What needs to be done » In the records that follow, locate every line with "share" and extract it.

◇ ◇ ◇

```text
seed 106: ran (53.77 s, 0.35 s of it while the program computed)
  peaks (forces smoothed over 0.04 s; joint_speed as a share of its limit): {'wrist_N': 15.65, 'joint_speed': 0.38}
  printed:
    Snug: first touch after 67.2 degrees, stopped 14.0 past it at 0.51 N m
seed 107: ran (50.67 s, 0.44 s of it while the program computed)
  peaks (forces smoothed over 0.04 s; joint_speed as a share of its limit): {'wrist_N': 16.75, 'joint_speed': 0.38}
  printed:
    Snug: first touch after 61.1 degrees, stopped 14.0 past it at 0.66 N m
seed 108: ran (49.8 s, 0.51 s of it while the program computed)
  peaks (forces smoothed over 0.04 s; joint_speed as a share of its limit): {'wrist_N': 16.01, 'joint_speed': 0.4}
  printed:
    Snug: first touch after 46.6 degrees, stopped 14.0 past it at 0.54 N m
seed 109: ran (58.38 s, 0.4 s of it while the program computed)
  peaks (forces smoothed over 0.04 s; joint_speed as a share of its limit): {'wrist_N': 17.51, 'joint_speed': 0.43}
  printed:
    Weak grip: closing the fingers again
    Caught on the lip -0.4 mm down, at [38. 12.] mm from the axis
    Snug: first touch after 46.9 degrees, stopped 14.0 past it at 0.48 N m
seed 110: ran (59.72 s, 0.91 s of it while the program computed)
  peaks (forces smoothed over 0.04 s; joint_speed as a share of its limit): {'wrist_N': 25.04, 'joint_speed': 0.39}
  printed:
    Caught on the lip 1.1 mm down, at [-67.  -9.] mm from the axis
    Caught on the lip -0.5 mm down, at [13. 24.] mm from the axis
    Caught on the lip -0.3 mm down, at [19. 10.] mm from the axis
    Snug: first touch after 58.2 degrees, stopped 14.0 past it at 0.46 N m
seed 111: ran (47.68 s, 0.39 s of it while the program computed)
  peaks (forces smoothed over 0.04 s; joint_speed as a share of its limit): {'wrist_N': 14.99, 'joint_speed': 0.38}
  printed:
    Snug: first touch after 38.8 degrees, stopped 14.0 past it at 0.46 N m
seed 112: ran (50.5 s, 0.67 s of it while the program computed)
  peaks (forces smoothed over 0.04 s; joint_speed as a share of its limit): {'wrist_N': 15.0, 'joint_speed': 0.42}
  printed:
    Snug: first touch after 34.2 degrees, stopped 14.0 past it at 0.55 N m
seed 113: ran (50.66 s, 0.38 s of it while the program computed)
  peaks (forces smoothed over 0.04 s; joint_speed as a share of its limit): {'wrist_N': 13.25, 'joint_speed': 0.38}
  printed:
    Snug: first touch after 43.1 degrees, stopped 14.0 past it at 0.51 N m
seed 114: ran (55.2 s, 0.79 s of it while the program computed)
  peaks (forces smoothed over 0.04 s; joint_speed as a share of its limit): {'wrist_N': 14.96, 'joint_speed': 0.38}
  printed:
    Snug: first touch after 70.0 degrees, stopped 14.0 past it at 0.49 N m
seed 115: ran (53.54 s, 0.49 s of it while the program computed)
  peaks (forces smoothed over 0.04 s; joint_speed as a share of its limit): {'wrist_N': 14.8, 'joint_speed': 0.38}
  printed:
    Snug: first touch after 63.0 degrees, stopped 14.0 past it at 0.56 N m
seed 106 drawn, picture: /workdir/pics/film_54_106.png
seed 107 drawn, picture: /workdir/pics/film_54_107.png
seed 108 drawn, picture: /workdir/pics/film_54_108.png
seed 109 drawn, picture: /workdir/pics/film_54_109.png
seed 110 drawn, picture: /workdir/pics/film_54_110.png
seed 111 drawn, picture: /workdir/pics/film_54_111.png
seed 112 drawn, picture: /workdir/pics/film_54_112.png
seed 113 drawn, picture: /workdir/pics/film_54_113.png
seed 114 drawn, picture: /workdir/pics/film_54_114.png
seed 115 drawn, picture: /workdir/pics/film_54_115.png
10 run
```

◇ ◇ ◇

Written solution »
  peaks (forces smoothed over 0.04 s; joint_speed as a share of its limit): {'wrist_N': 15.65, 'joint_speed': 0.38}
  peaks (forces smoothed over 0.04 s; joint_speed as a share of its limit): {'wrist_N': 16.75, 'joint_speed': 0.38}
  peaks (forces smoothed over 0.04 s; joint_speed as a share of its limit): {'wrist_N': 16.01, 'joint_speed': 0.4}
  peaks (forces smoothed over 0.04 s; joint_speed as a share of its limit): {'wrist_N': 17.51, 'joint_speed': 0.43}
  peaks (forces smoothed over 0.04 s; joint_speed as a share of its limit): {'wrist_N': 25.04, 'joint_speed': 0.39}
  peaks (forces smoothed over 0.04 s; joint_speed as a share of its limit): {'wrist_N': 14.99, 'joint_speed': 0.38}
  peaks (forces smoothed over 0.04 s; joint_speed as a share of its limit): {'wrist_N': 15.0, 'joint_speed': 0.42}
  peaks (forces smoothed over 0.04 s; joint_speed as a share of its limit): {'wrist_N': 13.25, 'joint_speed': 0.38}
  peaks (forces smoothed over 0.04 s; joint_speed as a share of its limit): {'wrist_N': 14.96, 'joint_speed': 0.38}
  peaks (forces smoothed over 0.04 s; joint_speed as a share of its limit): {'wrist_N': 14.8, 'joint_speed': 0.38}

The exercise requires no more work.